Colin MacIntyre is one of the UK’s most respected songwriters and performers. 

For Colin MacIntyre, politics and music have long been inextricably linked. Hailing from Tobermory on Mull, MacIntyre was immersed in both from a young age. His late father Kenny was a well known and highly respected journalist who worked as political and industrial correspondent for the BBC. For MacIntyre, this was a big part of his family life as a child. He remembers: “When my father passed away suddenly, the Scottish Parliament invited us in to hear them make a statement about him, which was quite surreal in some ways. Because of my father, as a child I sat outside many an MP’s house all over the country. The phone would go at home and it could have been any level of politician.”

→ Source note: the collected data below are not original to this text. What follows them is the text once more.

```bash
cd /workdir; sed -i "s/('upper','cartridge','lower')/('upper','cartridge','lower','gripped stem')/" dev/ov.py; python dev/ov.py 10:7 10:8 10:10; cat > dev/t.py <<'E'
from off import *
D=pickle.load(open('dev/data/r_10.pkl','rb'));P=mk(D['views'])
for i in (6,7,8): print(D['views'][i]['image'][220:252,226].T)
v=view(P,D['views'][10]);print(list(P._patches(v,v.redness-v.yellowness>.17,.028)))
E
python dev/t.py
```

MacIntyre’s love of music started while watching and listening to his uncle’s cover band. He said: “I first got into music as a six or seven year old when I got my first guitar. I grew up on Tobermory and was mostly inspired by my uncle who had a covers band on the island when I was growing up. They played the Beatles, the Stones, Van Morrison, Neil Young; all the classic range of stuff. We didn’t have a record shop or a cinema and we didn’t even get a radio signal but I was lucky that that was going on a couple of nights a week. For me, that was where my first love of music came from and when I got over the disappointment that my uncle hadn’t actually written any of these songs, I started to form my own bands with friends and cousins. It wasn’t until my teenage years and late teens that I left the island and went to Glasgow to university. That is where I started to really write more and more prolifically and try and get my music out there.”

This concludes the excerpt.